I know exactly how you feel! Mine are 3 and 7 now, and my son came up with the brilliant idea that I should have twin (a girl and a boy, so that each of them would have a mate :)). My husband is against the idea of trying for another, since there are various genetic issues, financial, and my health issues to worry about. Not to mention that we live in a 1100 sq foot, 2 bedroom apt – wherever would we put another child? So, I have to acquiesce, while I secretly yearn for another little one to hold and love. Besides, I’m not getting any younger! 🙂
Twin girl and boy sounds perfect! 😉 You might as well go for it and get bunk beds, it will be like a cruise ship! =P But really, rationally speaking I think it will never make sense. At this point we need to decide with our heart and think long term. To be honest the first few months after having a baby are very rough for me but when you fast-forward a few weeks I love having a little one at home.

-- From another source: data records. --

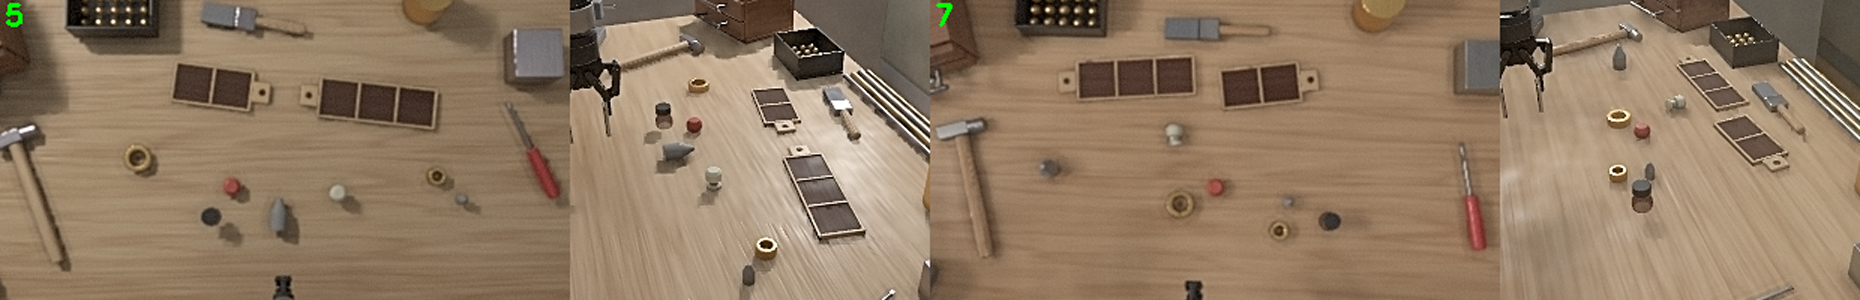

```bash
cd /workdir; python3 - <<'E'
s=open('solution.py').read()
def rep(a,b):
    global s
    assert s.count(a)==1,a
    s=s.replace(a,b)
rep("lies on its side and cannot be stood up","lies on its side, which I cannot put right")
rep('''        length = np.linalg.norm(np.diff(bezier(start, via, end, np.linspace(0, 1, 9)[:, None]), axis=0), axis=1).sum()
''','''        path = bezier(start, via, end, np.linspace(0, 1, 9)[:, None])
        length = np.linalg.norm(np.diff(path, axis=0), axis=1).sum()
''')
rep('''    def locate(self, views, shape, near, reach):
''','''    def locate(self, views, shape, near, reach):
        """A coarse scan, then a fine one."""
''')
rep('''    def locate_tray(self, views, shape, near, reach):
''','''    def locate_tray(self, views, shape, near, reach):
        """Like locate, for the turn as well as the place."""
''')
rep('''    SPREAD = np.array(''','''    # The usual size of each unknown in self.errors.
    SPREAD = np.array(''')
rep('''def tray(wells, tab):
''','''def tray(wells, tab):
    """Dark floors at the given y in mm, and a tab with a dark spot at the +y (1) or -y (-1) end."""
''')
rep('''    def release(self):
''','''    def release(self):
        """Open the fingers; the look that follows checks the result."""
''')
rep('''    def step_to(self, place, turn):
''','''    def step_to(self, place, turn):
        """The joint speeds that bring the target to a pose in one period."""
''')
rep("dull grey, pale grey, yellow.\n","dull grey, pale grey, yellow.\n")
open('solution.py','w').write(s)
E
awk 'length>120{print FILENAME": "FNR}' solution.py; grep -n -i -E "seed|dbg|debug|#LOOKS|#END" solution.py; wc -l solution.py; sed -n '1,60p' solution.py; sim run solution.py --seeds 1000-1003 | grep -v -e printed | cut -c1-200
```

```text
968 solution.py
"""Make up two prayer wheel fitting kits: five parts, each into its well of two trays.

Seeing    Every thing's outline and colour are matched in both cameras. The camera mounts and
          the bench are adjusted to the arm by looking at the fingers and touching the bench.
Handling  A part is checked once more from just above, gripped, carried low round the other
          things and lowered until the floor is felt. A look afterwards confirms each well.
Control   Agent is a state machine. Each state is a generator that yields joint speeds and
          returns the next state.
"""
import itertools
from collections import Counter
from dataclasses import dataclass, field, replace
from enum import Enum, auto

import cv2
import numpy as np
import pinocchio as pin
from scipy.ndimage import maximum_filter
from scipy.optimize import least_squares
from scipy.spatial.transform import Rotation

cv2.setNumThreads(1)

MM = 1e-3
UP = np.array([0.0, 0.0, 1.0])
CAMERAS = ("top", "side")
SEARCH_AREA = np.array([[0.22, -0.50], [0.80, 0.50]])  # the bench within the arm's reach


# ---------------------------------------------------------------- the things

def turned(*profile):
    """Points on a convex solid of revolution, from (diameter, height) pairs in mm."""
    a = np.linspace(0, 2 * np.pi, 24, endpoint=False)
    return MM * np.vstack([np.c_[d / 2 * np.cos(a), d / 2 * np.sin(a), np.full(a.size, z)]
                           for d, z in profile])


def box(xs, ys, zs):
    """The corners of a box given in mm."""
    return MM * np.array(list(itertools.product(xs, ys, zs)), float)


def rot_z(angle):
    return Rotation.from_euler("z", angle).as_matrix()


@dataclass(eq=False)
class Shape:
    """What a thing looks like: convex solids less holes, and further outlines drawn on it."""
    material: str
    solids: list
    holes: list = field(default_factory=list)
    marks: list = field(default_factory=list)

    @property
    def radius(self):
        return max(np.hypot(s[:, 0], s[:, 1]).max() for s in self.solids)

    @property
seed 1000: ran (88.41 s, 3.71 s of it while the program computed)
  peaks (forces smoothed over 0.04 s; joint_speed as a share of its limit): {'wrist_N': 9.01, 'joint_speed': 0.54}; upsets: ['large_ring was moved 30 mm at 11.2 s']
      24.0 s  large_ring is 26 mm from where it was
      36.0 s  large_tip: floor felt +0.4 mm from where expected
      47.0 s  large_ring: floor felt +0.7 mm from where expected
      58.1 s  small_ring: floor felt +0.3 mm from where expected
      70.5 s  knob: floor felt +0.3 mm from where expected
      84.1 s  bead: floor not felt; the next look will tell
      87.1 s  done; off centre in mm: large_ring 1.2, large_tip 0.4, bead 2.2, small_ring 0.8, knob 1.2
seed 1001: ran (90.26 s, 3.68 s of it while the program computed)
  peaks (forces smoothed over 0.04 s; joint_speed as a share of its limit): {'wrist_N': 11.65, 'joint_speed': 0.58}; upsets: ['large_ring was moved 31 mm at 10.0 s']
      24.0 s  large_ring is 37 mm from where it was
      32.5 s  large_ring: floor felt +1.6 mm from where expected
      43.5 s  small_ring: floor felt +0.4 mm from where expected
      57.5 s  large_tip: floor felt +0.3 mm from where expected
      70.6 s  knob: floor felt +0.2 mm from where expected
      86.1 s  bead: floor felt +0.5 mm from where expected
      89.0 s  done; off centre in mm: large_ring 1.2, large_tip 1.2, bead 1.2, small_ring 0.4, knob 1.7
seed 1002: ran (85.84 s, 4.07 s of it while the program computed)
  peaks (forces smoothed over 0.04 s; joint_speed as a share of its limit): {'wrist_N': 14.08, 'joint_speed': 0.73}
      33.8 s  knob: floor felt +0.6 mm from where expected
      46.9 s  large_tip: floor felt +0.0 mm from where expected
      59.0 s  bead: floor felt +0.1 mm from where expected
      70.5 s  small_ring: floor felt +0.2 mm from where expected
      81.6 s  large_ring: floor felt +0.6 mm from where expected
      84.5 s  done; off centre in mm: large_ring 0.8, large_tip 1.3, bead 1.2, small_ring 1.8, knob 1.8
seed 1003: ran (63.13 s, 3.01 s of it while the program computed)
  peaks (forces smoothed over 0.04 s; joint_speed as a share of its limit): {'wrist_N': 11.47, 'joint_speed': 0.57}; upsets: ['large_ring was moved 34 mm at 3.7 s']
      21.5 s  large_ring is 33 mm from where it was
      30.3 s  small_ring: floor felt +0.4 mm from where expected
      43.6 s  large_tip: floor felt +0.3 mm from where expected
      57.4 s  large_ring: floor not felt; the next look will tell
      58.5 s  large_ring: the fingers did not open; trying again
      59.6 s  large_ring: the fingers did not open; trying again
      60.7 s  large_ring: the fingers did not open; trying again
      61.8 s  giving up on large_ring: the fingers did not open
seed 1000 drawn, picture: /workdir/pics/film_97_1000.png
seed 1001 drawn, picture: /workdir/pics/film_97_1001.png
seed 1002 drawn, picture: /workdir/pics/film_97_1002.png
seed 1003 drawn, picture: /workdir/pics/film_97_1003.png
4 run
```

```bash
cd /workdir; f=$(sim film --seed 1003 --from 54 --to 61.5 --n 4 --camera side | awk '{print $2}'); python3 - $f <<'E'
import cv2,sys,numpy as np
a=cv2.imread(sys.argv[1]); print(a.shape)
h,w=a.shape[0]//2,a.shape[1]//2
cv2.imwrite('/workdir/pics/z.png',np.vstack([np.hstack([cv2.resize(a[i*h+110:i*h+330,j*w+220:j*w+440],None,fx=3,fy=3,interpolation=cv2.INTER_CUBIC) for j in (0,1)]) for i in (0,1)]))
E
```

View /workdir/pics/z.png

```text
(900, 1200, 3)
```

I have two, and it feels just right! I knew I was done when I started giving away all of the baby stuff and didn’t think twice about it. You’ve got to do what’s in your heart!
Jen 🙂
That’s exactly right, Jen, do what’s in your heart… At this point I think the only thing stopping us are circumstances but maybe once we are settled down in our new place we will be able to start fresh and think clearly whether we want to go for it or not.
Thanks for your honest sharing! I constantly go back and forth with this, rather obsessively, as we need to decide…we shall see. In the meanwhile, sounds like you are enjoying your little guys. Hooray for enjoying where we are, right this very moment.
Hi Melissa! I’m so glad I’m not alone!!! Thanks for sharing your experience as well. Hope the decision process goes smoothly! Take care!